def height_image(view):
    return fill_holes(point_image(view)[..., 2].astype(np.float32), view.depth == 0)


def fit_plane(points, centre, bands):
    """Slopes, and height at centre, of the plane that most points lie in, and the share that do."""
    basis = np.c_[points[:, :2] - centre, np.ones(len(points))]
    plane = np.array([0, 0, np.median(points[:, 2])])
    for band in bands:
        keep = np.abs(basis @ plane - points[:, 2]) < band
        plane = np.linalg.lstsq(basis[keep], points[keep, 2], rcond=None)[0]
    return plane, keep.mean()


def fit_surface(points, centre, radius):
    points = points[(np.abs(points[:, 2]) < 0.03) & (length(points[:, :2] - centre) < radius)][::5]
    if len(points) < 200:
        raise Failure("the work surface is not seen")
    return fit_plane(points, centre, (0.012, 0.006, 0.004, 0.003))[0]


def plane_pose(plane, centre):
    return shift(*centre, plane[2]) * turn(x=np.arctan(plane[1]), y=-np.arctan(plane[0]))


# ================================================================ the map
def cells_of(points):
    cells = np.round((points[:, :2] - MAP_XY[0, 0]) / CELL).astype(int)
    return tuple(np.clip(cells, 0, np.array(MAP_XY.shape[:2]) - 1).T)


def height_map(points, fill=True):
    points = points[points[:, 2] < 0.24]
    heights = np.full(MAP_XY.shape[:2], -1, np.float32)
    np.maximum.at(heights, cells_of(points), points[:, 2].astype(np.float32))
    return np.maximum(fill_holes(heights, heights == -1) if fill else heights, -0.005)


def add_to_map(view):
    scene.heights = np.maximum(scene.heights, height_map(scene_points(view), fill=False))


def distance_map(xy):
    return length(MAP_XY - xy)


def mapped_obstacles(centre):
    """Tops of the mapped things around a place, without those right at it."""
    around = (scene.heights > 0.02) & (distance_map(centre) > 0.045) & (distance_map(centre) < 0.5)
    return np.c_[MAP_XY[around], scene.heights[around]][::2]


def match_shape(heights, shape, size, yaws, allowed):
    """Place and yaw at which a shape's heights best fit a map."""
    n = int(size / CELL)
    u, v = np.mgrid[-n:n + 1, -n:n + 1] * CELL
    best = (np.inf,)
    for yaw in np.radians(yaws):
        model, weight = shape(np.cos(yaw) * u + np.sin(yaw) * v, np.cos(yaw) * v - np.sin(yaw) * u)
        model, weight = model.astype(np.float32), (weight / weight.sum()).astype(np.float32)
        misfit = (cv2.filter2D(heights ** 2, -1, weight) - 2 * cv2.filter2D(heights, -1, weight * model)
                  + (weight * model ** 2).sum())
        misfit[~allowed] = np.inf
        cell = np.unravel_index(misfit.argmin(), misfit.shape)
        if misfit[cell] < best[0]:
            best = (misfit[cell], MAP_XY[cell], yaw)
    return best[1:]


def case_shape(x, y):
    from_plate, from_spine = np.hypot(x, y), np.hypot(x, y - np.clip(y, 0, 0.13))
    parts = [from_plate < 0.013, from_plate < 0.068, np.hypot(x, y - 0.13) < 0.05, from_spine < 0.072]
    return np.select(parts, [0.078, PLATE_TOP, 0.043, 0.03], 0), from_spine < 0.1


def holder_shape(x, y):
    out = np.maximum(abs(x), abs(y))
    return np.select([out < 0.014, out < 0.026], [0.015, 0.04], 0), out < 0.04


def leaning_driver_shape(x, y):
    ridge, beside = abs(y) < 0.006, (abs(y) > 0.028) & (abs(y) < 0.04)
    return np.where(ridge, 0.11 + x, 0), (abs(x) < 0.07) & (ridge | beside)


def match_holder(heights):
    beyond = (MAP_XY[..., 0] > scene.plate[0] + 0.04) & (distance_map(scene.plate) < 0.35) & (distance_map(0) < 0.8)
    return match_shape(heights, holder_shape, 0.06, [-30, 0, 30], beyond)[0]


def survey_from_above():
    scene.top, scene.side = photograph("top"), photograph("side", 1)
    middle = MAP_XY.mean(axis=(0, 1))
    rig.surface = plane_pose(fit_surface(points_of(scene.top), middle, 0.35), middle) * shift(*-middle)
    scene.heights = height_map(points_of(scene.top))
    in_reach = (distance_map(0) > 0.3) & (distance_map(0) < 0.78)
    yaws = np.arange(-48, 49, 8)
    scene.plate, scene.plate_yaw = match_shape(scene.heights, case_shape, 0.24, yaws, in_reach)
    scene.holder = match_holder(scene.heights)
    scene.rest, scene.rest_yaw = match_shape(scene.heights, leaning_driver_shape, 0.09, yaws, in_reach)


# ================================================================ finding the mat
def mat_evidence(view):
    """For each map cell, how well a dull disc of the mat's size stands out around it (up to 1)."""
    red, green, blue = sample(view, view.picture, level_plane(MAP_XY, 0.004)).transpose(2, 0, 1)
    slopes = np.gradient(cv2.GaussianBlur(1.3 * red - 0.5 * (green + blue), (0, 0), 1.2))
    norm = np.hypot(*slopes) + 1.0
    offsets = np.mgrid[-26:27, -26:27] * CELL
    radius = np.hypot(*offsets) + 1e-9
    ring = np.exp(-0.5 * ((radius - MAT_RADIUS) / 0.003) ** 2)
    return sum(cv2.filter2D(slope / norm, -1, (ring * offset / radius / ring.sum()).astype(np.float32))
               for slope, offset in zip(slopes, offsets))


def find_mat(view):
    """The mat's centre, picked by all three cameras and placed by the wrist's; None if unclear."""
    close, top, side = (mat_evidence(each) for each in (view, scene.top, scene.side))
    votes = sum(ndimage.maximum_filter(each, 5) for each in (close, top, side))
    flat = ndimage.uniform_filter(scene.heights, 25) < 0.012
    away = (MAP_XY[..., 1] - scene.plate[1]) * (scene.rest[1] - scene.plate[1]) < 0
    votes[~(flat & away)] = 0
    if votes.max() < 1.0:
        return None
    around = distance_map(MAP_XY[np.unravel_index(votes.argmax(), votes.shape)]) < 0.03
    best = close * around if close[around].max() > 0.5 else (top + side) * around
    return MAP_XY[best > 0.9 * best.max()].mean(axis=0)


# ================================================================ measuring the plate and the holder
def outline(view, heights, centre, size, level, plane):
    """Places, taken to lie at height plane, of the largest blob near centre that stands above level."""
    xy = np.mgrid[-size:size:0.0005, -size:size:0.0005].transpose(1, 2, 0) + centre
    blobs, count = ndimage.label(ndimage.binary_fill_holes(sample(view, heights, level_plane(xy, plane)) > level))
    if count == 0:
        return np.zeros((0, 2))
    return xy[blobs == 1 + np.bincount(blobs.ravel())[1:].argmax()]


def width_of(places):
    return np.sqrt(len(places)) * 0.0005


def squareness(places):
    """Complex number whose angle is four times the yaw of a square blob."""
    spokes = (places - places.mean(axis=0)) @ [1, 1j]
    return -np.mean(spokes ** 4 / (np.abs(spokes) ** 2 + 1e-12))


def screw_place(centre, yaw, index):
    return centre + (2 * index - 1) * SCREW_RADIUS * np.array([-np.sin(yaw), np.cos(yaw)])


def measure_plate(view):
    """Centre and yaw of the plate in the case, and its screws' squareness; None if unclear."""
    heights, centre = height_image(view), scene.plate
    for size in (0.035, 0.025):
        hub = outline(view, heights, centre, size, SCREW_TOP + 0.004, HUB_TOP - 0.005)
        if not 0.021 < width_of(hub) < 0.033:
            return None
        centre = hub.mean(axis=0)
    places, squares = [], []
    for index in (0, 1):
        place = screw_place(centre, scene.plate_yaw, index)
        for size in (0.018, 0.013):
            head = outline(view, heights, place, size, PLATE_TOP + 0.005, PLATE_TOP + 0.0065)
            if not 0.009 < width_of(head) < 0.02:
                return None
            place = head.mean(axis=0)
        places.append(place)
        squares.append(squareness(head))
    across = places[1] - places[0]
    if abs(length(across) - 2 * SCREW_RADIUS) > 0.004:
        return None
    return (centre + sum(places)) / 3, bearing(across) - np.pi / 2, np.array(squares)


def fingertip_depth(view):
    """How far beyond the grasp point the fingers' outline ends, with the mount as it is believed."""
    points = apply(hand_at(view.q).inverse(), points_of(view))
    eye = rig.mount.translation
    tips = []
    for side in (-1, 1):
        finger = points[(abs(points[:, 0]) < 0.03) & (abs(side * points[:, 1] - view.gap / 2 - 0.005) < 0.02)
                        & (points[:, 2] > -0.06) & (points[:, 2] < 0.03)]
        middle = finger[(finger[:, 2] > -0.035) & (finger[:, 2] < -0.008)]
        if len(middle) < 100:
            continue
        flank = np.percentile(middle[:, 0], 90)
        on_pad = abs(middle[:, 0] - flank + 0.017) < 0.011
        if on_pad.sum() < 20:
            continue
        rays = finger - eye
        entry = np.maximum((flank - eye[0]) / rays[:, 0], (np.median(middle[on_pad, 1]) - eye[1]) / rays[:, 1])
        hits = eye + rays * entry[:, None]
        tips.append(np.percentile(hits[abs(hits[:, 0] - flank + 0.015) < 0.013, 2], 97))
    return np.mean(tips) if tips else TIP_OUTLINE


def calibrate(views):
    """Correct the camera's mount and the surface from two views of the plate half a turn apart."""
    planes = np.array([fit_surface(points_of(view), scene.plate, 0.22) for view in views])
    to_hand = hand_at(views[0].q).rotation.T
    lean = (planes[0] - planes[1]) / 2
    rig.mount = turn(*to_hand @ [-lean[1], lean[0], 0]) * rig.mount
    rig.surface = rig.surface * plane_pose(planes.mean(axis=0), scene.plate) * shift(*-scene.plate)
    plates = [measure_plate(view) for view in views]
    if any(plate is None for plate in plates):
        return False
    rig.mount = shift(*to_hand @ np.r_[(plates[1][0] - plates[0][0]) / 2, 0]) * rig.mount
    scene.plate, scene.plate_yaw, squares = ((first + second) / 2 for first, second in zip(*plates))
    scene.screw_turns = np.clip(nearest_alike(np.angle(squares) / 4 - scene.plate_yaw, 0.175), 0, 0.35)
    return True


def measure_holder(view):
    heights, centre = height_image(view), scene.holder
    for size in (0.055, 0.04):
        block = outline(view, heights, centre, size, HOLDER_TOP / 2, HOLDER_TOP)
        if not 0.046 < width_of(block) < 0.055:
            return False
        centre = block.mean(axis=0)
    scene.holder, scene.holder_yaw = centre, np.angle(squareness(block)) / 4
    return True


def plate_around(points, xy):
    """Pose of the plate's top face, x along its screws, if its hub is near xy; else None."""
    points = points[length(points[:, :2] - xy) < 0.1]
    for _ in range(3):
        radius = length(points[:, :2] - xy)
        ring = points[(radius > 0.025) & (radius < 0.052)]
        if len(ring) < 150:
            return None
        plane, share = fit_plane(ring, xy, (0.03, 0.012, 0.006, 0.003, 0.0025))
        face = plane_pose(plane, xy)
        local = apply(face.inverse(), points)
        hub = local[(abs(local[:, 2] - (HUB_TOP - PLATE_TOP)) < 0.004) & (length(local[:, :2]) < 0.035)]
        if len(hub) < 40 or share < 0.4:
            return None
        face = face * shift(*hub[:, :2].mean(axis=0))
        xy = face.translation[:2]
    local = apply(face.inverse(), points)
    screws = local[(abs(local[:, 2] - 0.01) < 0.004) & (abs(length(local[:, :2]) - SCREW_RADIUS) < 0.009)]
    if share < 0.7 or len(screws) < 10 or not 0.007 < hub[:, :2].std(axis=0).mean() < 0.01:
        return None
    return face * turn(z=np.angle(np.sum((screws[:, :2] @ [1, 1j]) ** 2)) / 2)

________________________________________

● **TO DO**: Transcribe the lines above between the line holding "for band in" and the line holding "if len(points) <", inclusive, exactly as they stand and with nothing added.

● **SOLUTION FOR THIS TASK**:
    for band in bands:
        keep = np.abs(basis @ plane - points[:, 2]) < band
        plane = np.linalg.lstsq(basis[keep], points[keep, 2], rcond=None)[0]
    return plane, keep.mean()


def fit_surface(points, centre, radius):
    points = points[(np.abs(points[:, 2]) < 0.03) & (length(points[:, :2] - centre) < radius)][::5]
    if len(points) < 200:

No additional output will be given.